If President Bush overcomes Democratic opposition and signs into
law a new program, state and local government retirement systems will
need to consider how a privatized Social Security system affects the
retirement systems they administer.
Alternatively, the President or Congress may propose a commission
to study the issue, thereby postponing a resolution. Of course, lack of action is good news for opponents
of mandatory Social Security coverage. Under current law, states and
localities are not required to participate in the program, but may voluntarily
do so. Those governments
that do not participate have retirement and disability programs that
are comparable and, in some cases, superior to Social Security.
Many reform efforts include the mandatory coverage of state and
local government employees in Social Security.

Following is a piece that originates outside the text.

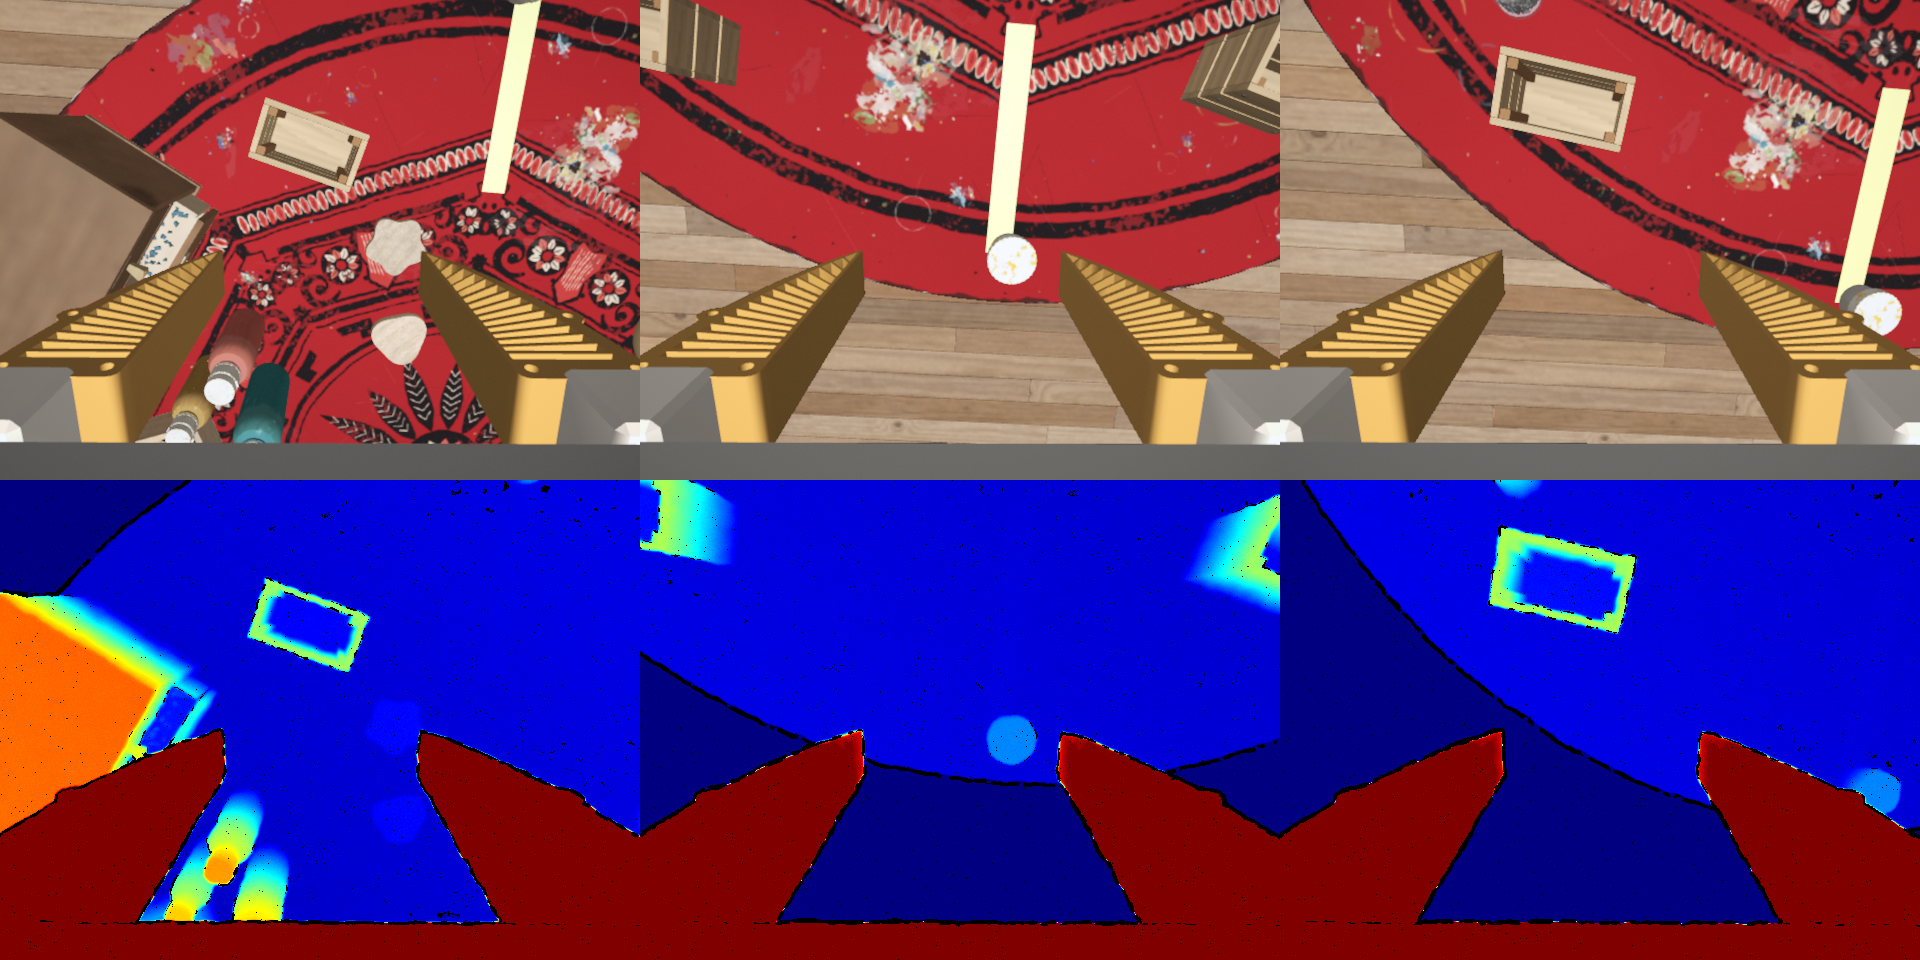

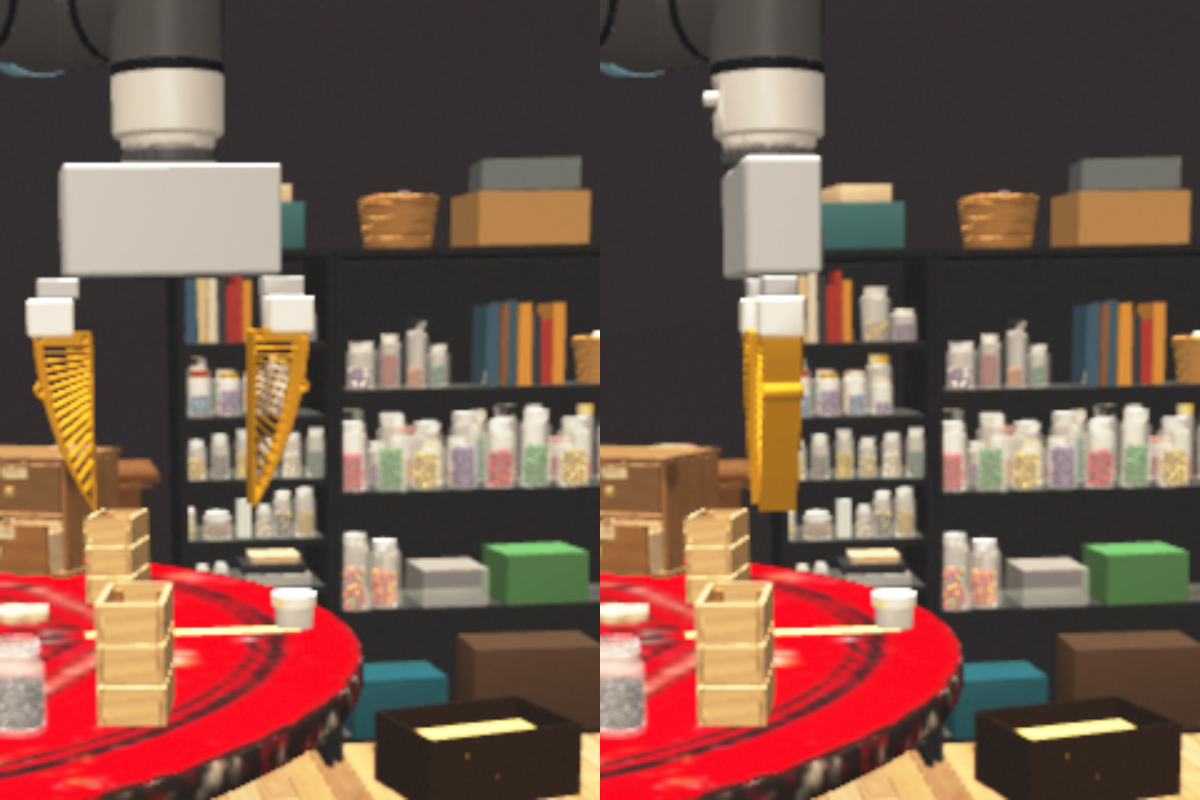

The proposals usually cover employees hired after a certain date;
existing employees would be unaffected.
Even if the change required only newly hired state and local
government employees to participate, it could have a profound impact
on state and local government finances.
The Cost Impact of Mandating Social Security for State and
Local Governments by the Segal Company estimated the cost to be
$26 billion during the first five years of mandatory coverage. Restrictions
on Use of Social Security Numbers to be Re-Introduced Congress came close to passing legislation last year that would have restricted how state and local governments, including their retirement systems, use Social Security numbers (SSNs). In addition, the leader in the effort, Rep. Clay Shaw (R-FL) and chairman of the House Social Security Subcommittee, asked the General Accounting Office (GAO) to study the issue. His staff is currently reviewing last year’s bill. He plans to re-introduce it during February or March even though the study will not be completed until later this year.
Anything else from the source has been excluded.